Afghanistan: How medieval superstition facilitates murder…

…or why God cares much more about what’s on your head than what’s in it.

SMH

He watched in disbelief as the guard asked the elder ahead of him to remove his turban and lay it on the table. Niaz, who had journeyed more than eight hours on rugged roads, shuddered.

”That made us so embarrassed, and it made me so sad,” he said. ”I felt dishonoured when the guard said,” he hesitated, as if even recalling the words made him upset, ” ‘undo your turban’.”

”I had wanted to see the President,” he added, ”but after that search, I thought it would have been better if I had not come.”

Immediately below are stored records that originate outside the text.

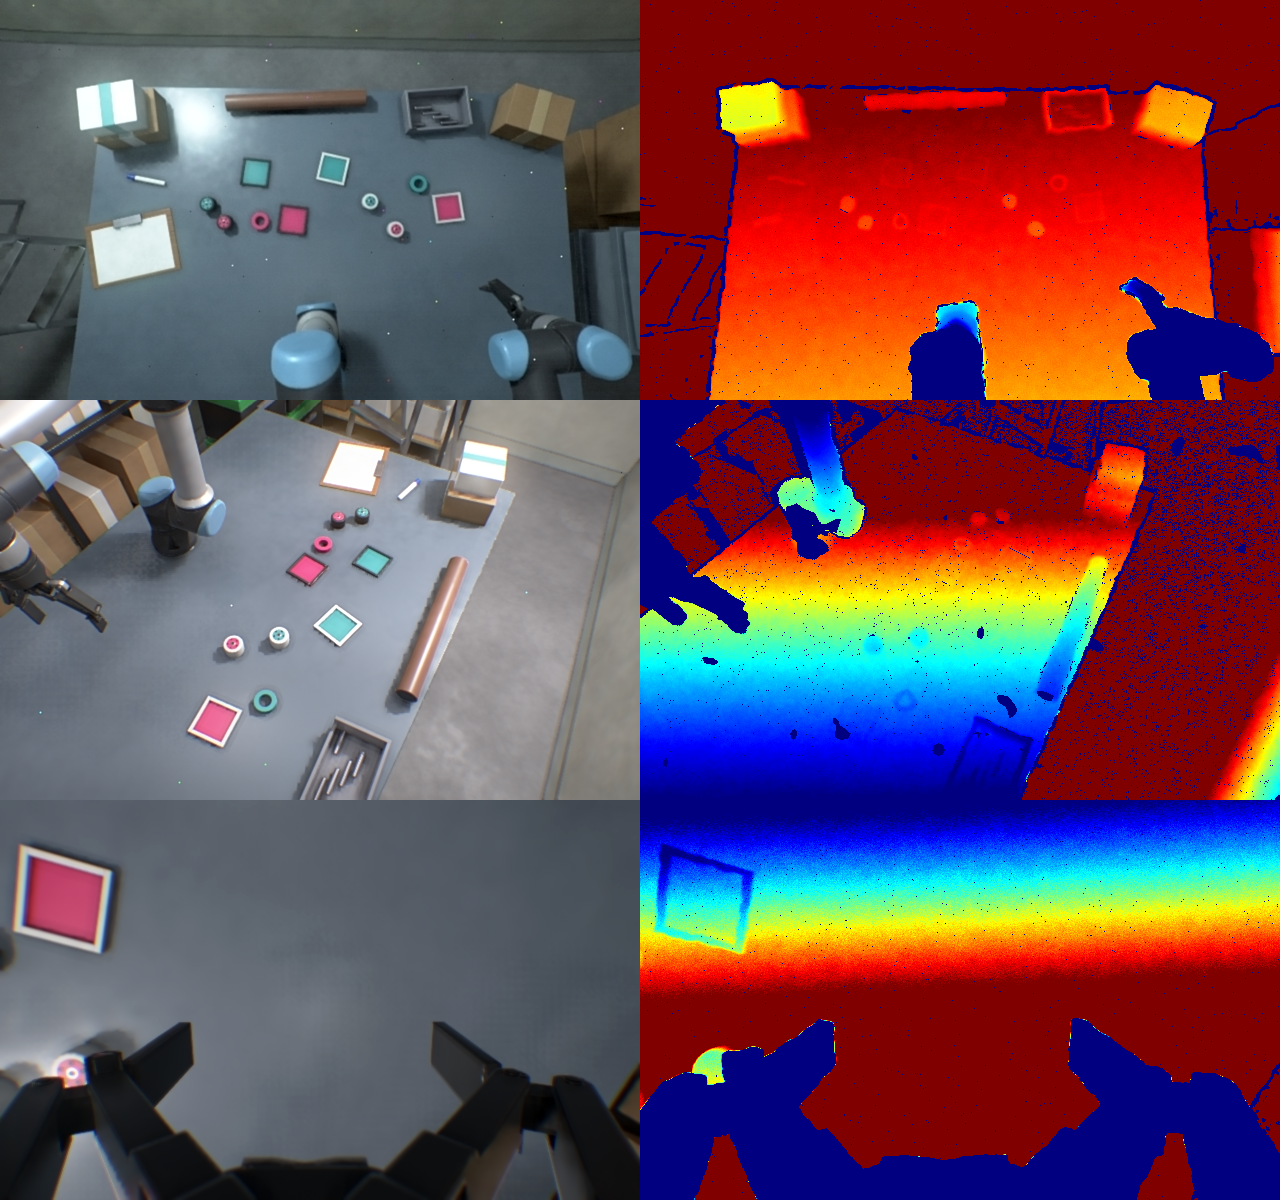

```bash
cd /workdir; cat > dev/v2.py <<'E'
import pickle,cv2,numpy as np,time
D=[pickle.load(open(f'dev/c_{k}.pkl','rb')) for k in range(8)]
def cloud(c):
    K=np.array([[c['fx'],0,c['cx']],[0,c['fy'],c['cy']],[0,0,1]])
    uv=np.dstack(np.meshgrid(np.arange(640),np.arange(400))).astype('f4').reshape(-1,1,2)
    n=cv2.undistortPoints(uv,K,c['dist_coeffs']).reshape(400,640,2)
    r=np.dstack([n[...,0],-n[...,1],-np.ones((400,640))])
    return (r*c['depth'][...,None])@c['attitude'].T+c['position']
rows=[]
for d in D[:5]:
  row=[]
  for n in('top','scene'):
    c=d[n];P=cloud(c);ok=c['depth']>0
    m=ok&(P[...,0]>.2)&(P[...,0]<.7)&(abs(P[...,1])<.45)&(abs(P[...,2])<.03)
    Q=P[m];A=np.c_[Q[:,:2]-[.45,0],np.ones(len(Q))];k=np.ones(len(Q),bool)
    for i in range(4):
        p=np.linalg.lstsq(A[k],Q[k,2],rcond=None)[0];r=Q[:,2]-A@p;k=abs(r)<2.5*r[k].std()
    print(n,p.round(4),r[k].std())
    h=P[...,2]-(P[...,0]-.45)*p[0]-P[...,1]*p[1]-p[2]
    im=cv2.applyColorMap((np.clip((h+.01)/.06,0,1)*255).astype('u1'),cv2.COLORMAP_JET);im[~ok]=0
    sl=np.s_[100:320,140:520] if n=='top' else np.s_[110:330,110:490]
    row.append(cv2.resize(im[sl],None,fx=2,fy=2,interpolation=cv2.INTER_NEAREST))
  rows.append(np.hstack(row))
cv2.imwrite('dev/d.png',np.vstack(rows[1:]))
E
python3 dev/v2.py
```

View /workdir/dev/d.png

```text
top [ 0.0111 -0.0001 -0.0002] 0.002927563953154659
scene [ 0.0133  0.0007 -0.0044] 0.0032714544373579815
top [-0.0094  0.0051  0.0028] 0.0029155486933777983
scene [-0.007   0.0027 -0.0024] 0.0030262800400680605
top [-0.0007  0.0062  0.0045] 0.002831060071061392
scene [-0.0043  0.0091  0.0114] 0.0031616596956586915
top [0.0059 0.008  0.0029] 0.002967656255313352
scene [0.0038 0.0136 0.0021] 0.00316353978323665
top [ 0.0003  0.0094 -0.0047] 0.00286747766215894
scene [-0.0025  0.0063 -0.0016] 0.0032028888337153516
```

The turban-searching rule at President Hamid Karzai’s presidential palace has been rigorously enforced since the assassination of the head of Afghanistan’s peace process, Burhanuddin Rabbani, who was killed by a bomb hidden in the attacker’s turban. It was the third such killing in four months, leading youths in Kabul to coin the word ”Turbanator” and US soldiers to invent the new acronym TBIED, for turban-borne improvised explosive device.

The other two instances were the killing in July of Kandahar’s senior cleric as he prayed in a mosque, and a few weeks later the killing of Kandahar’s mayor.

The searches are deeply disturbing for most Afghan men, as the turban signifies one’s religious faith and is a national dress – not to mention being something of a fashion statement.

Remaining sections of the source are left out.